My concern is that it is very early days, and there are things that have happened that indicate that the mother has not been able to look after the children in certain ways as well as she should be and that the children have had some concerns about that and concerns about different people coming in and out and not feeling safe. That does not mean that there might not be, as the family consultant and Independent Children’s Lawyer have said, a different outcome on a final hearing but I have to take a protective, cautious approach at this interim stage.
When I am looking at these things, there is a track record of the father engaging more and engaging consistently. What I would say is that this is an opportunity for the mother to continue to deal with the issues that she has been dealing with and to get things on track. I think it is very early days. It is also pretty clear that the children did not have anything to say about the mother’s partner and enjoy her partner being there as well.

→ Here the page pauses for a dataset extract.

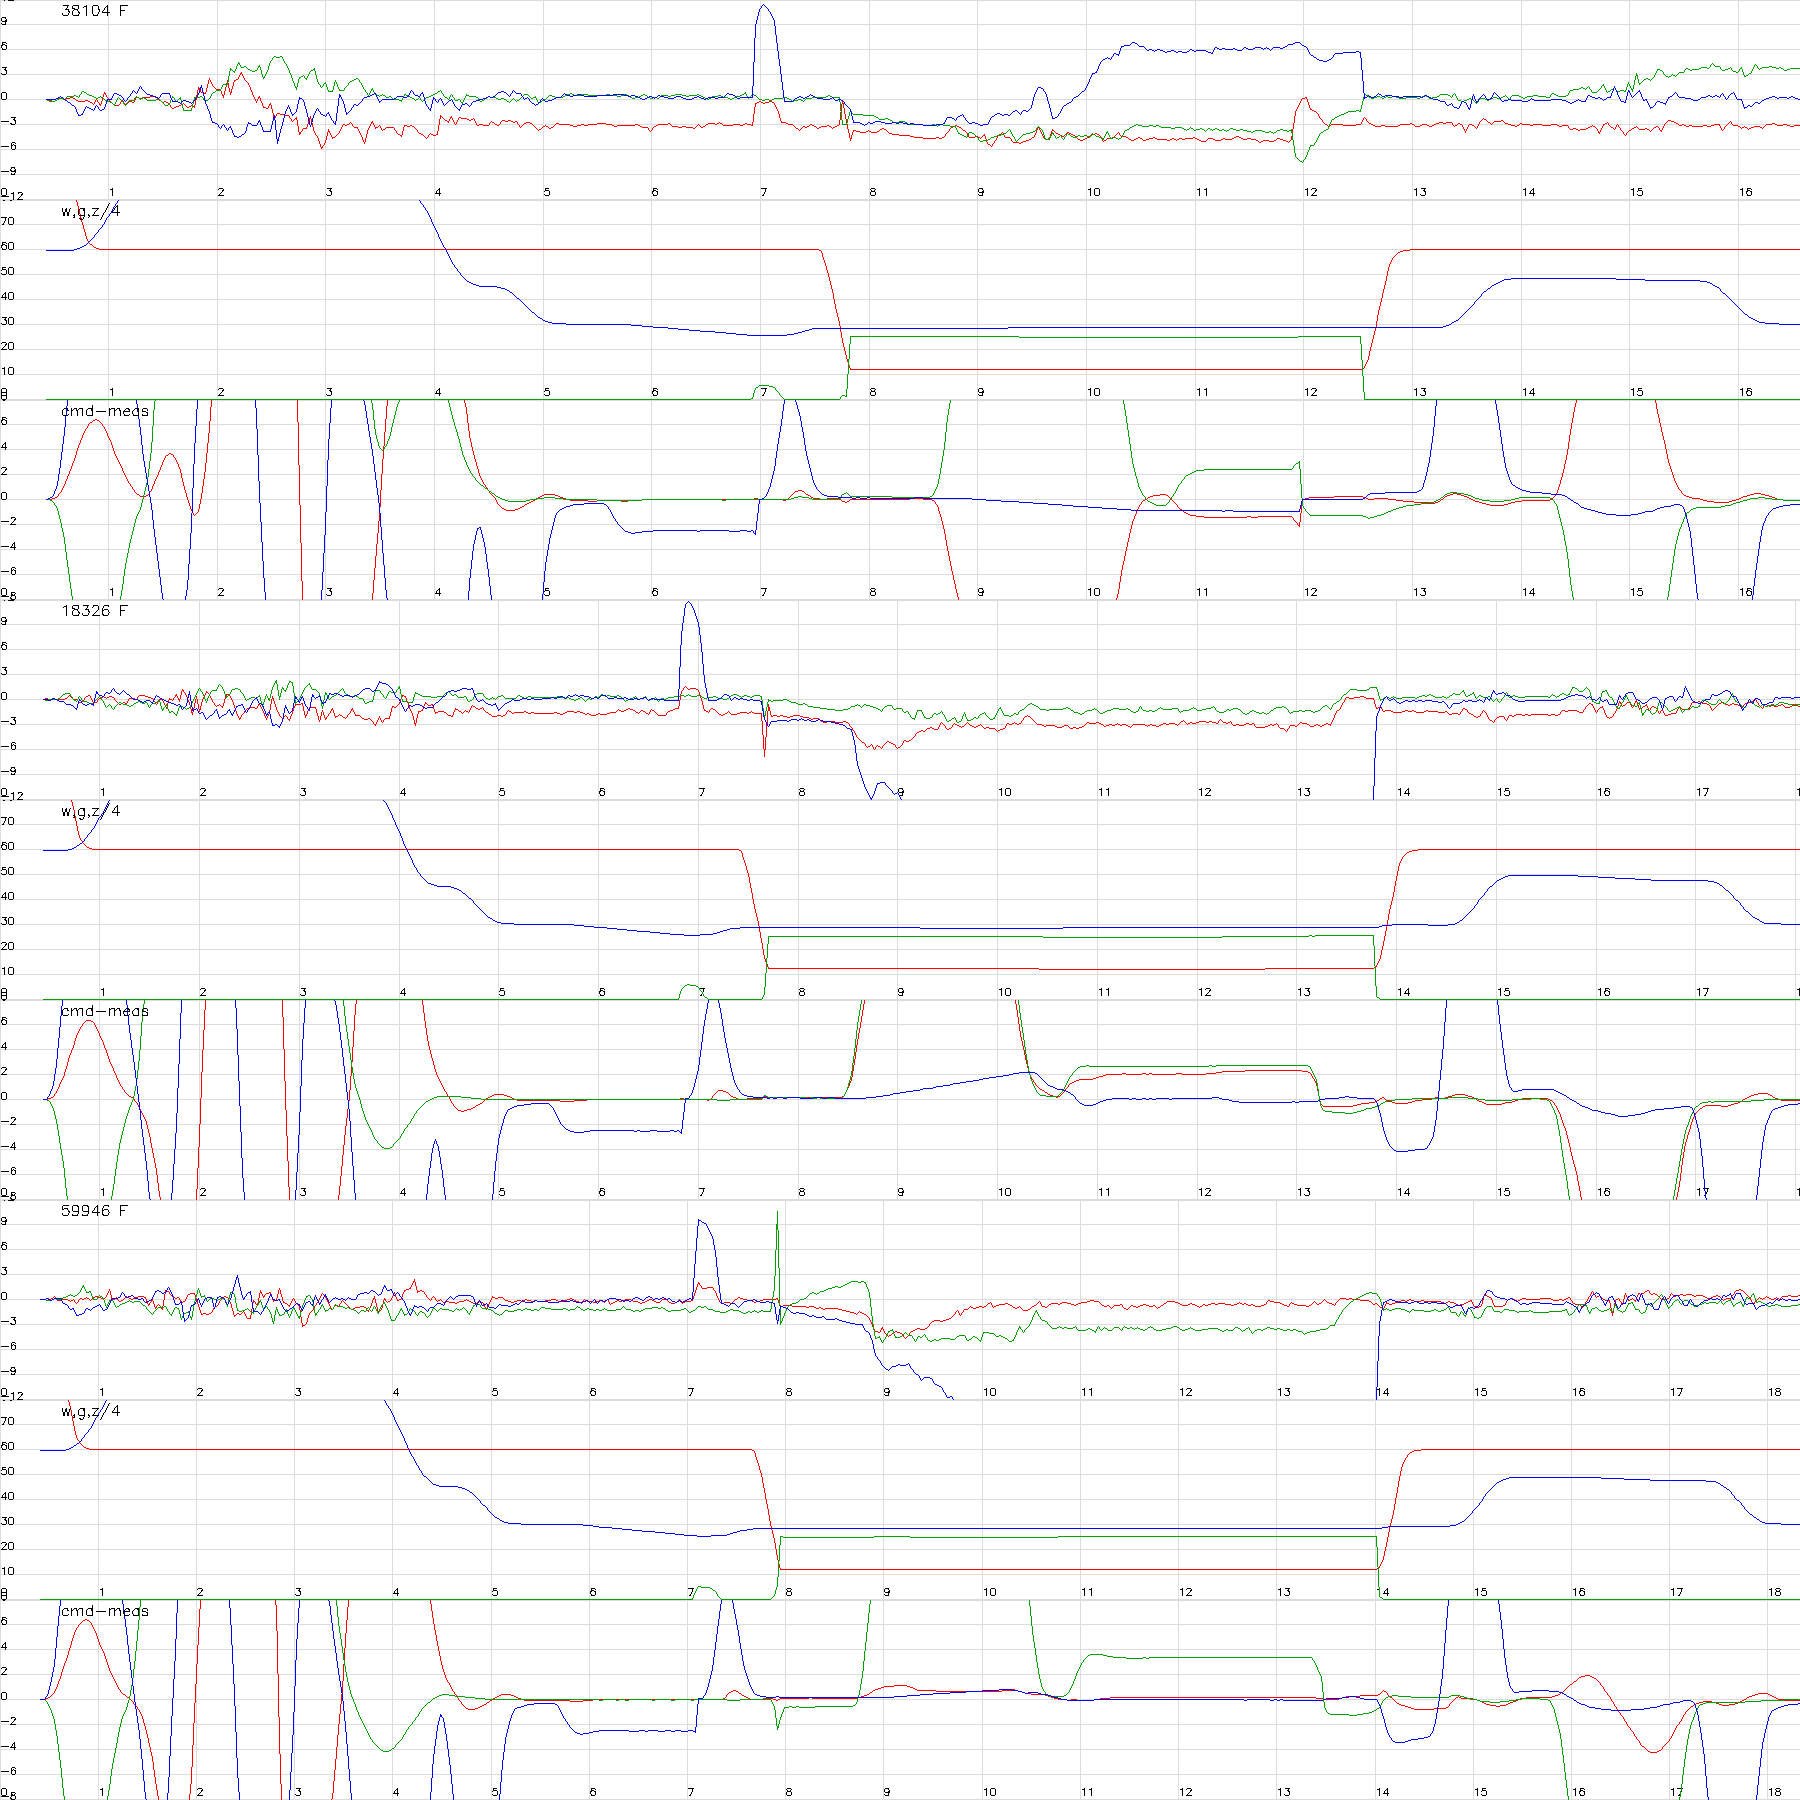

I am concerned about the father’s ability to facilitate and encourage the children having their relationship with their mother and that is something that he is really going to have to make sure that he does. Both parents have acted in a way with the unilateral changes back and forth that has caused instability and stress for the children as there would be a sense, I imagine for both children of not knowing who they are going home with today and what school they are attending today.
It is really important these children are re-assured. They are going to need to hear from the adults that whilst mistakes have been made here, everyone loves them and that everyone wants what is best for them. Both parents need to take some responsibility for what these children have experienced. Rather than looking back and making recriminations against each other or themselves, it is about looking forward.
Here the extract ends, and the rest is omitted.